Monday, February 18, 2013

The Easiest Side-dish

The Chilly Paneer recipe perhaps belongs to the past along with the roadside oily chowmein and slightly metallic tasting manchurian. But on days when you want something quick and tasty to impress without using up a huge chunk of your cooking time this is the dish to make. A little bit of chopping and dashes of sauces and you are good to go. The most important thing in this recipe is getting the balance of the soy sauce and vinegar right.
It was said that when Chinese immigrants landed in Kolkata they adapted their recipes so that their clientele could find the dishes palatable. And thus the Indo-chinese cuisine was born and still goes on in the street-carts and roadside dhabas. This cuisine for me in no way resembles the authentic chinese food, however it is tasty and hits your spice spots very nicely.
The only work you need to do is to chop the base needed for building the chilly sauce. Then you throw stuff together, taste and hey presto - the Chilly Paneer is ready. 


Ingredients:
5 spring onions chopped
1 tsp of minced ginger
1tsp of minced garlic
1 small capsicum chopped
1tbsp soy sauce
1tbsp vinegar
1tbsp Red chilli sauce
salt as required
pepper as required
paneer cut into chunks.*
oil for cooking

Method:
Heat 2tbsp of oil. Add the ginger and garlic. Saute for a minute till they release their aromas.
Add the spring onions and capsicum and cook for 2 minutes till they soften.
Add the soy, vinegar and red chili sauce. This is the tricky part. Taste and adjust the balance till you get all the flavors balanced together. Sprinkle salt and pepper. 
Add the paneer and fold in. Simmer for 2 minutes.
Serve as a side dish with fried rice or steamed rice and curry. Either way you have a tasty dish at your fingertips. Enjoy!

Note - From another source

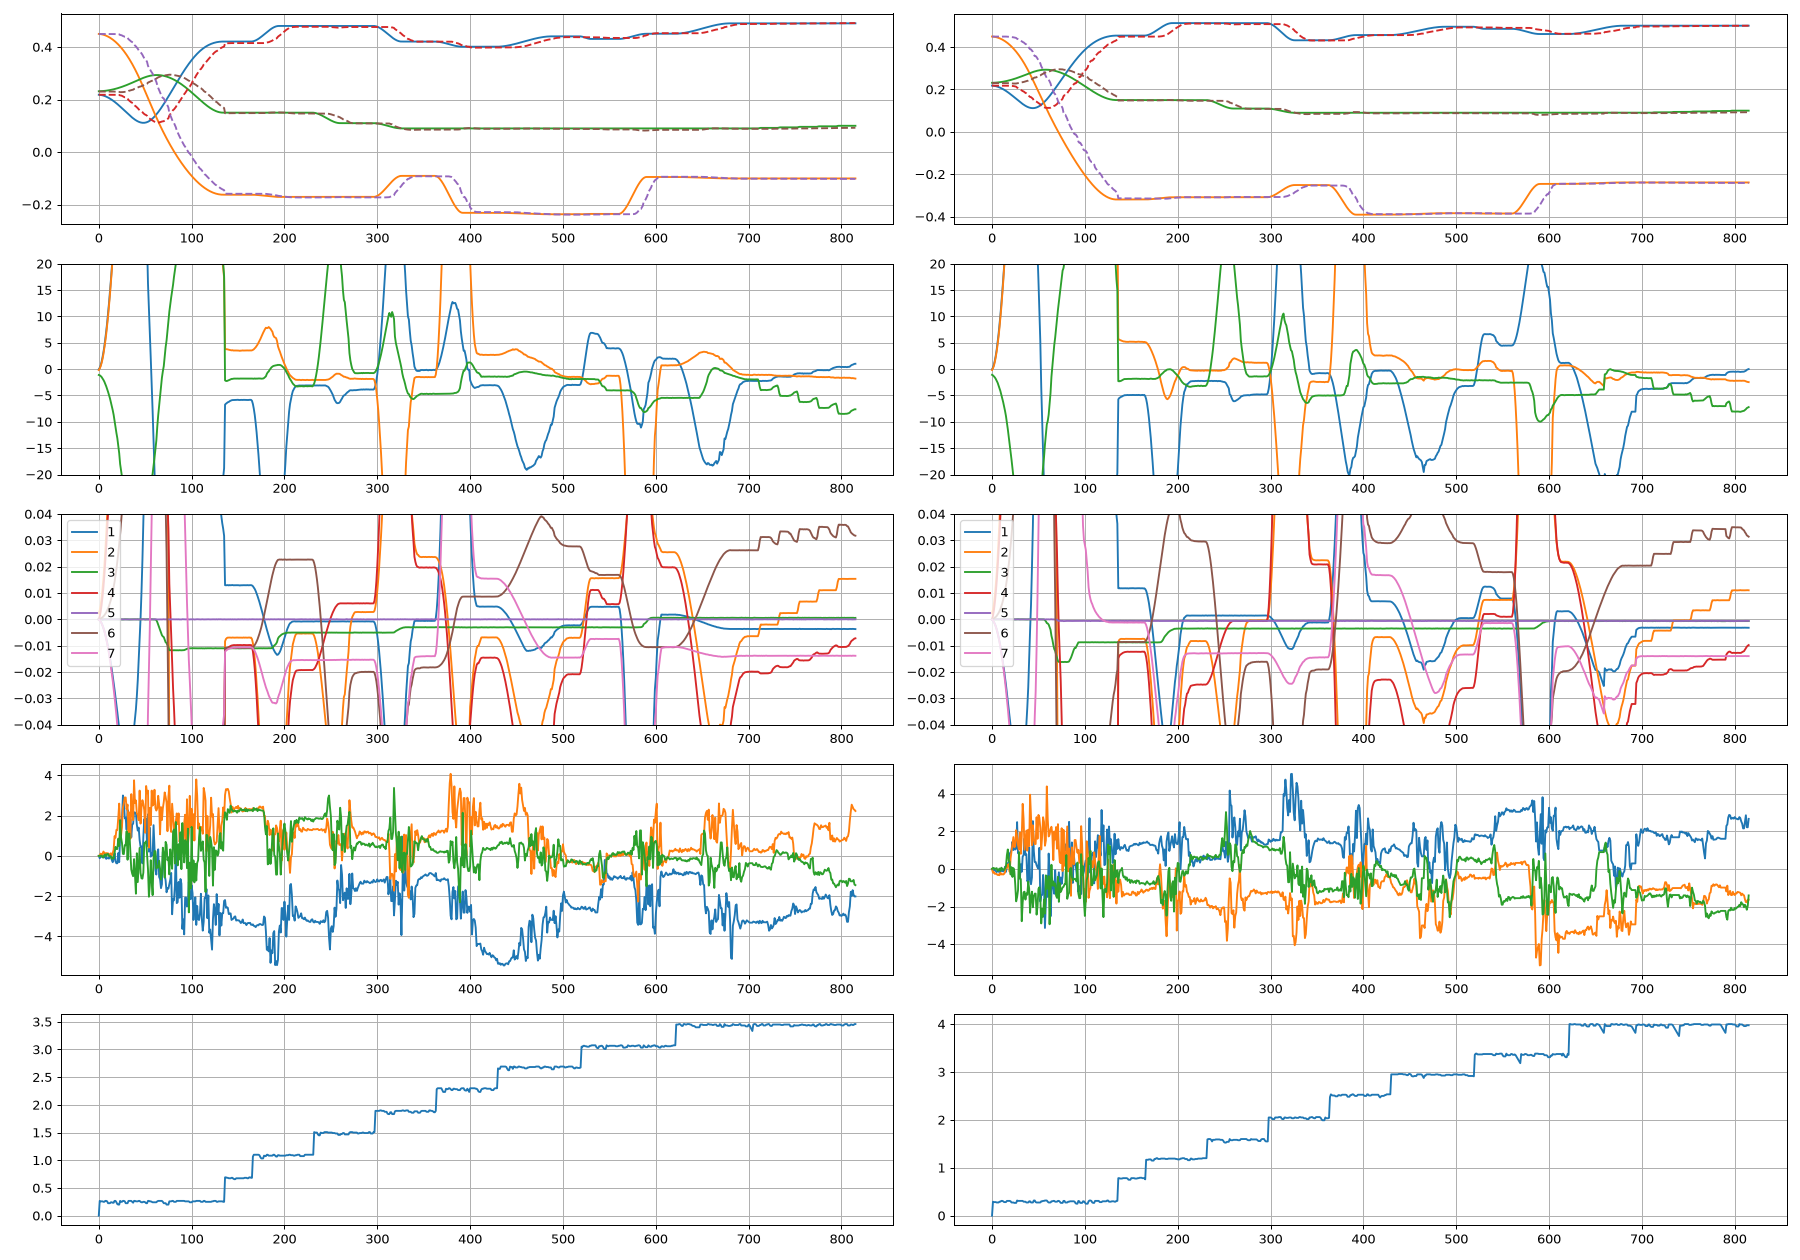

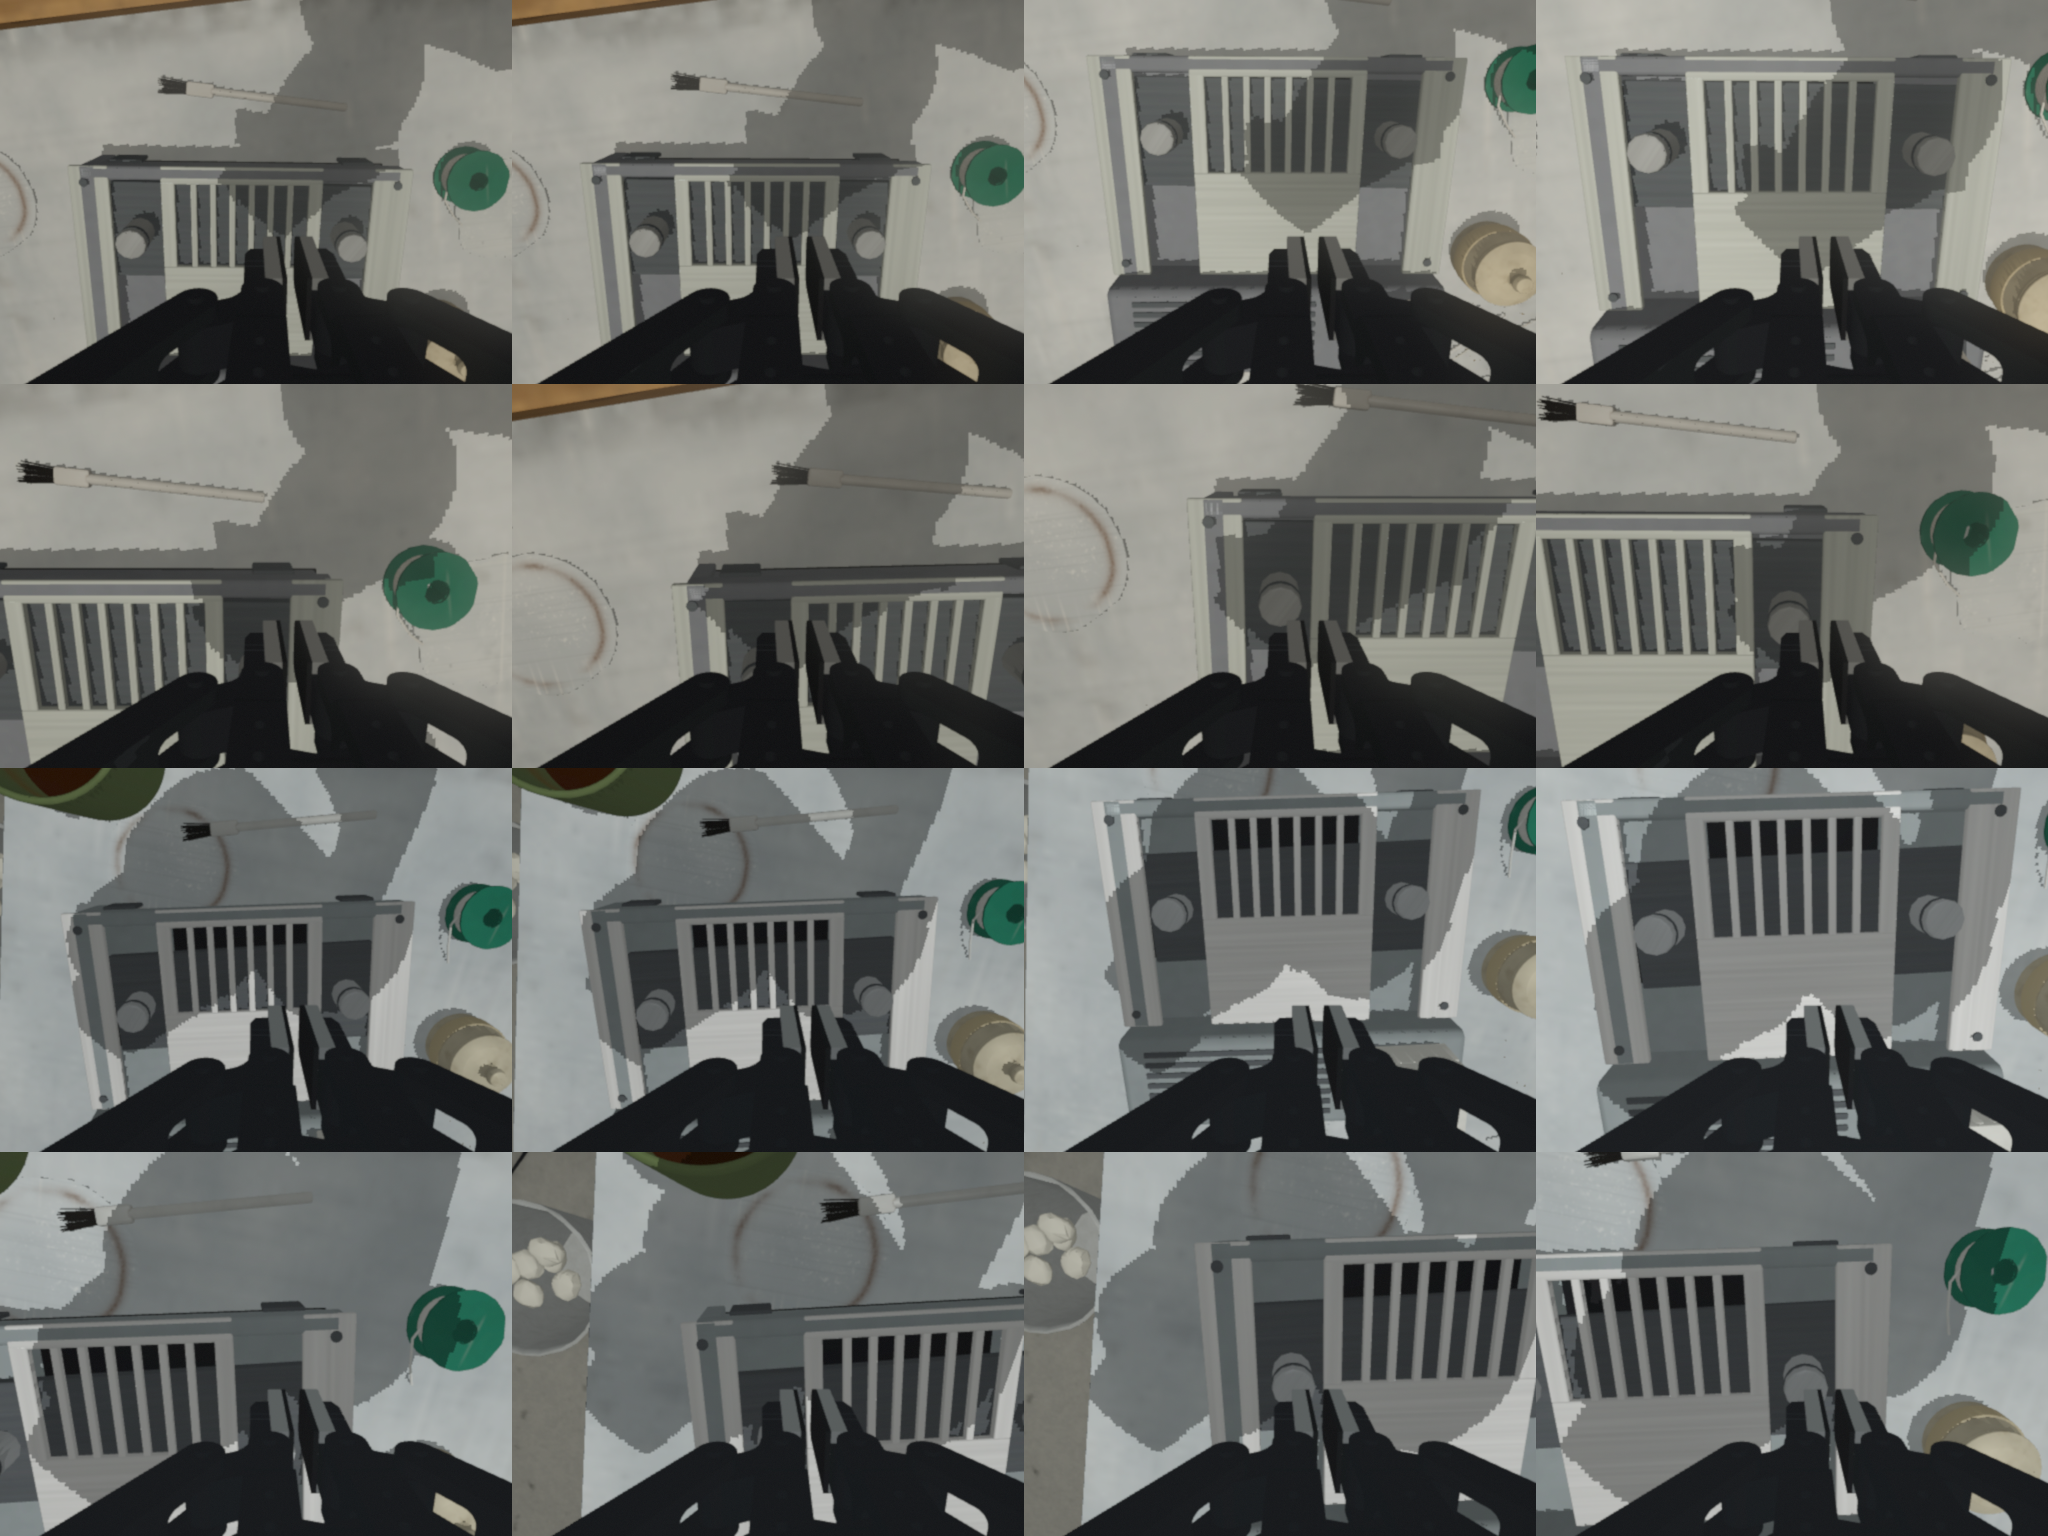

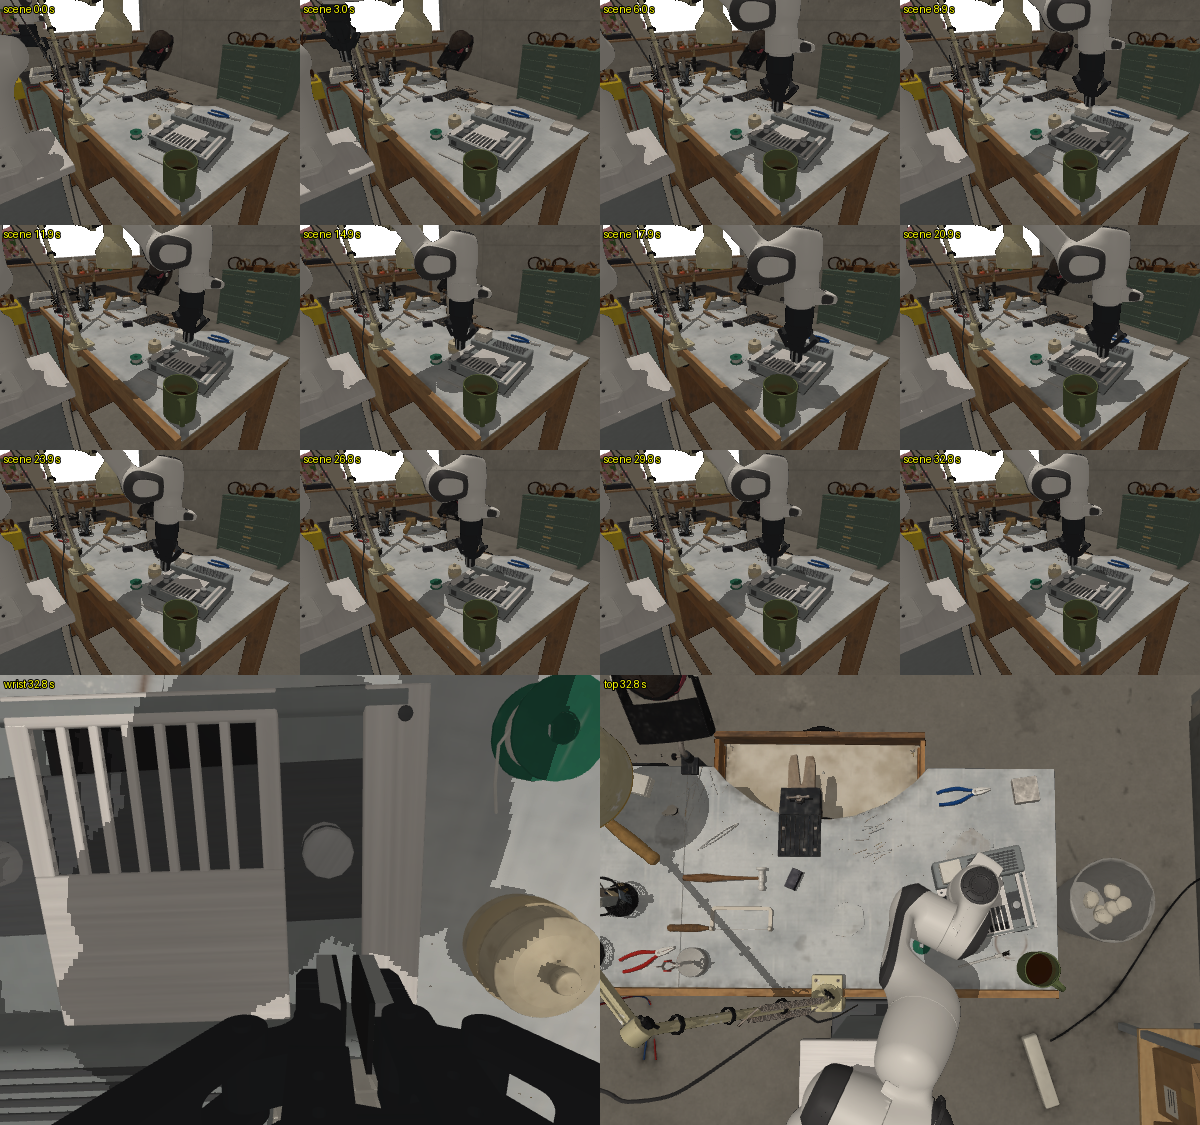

*The recipe here has used the Milky Mist paneer which for me is the best paneer you can find in the supermarket next to the fresh one.

Monday, February 4, 2013

Loveofmylife: Spot#5

Homemade French Fries

And the time to cook....

Kadhai paneer was actually discovered by my father who saw it one day on Sanjeev Kapoor's Khana Khazana. Since its conception Khana khazana has brought indian and world recipes to Indian viewers in simple and easy ways and as a result for two months after that  initial viewing; on every family gathering this was the vegetarian main-course for dinner. After that since half the family loves paneer, it became standard fare for a Sunday lunch or a late Friday night dinner. And moi, a week after coming from home longed for the deliciousness that was fed to her while she spent her time watching Grey's anatomy and Dolce vita. So, standing at the frozen section aisle of the grocery section it was an easy choice to throw a slab of paneer into the cart.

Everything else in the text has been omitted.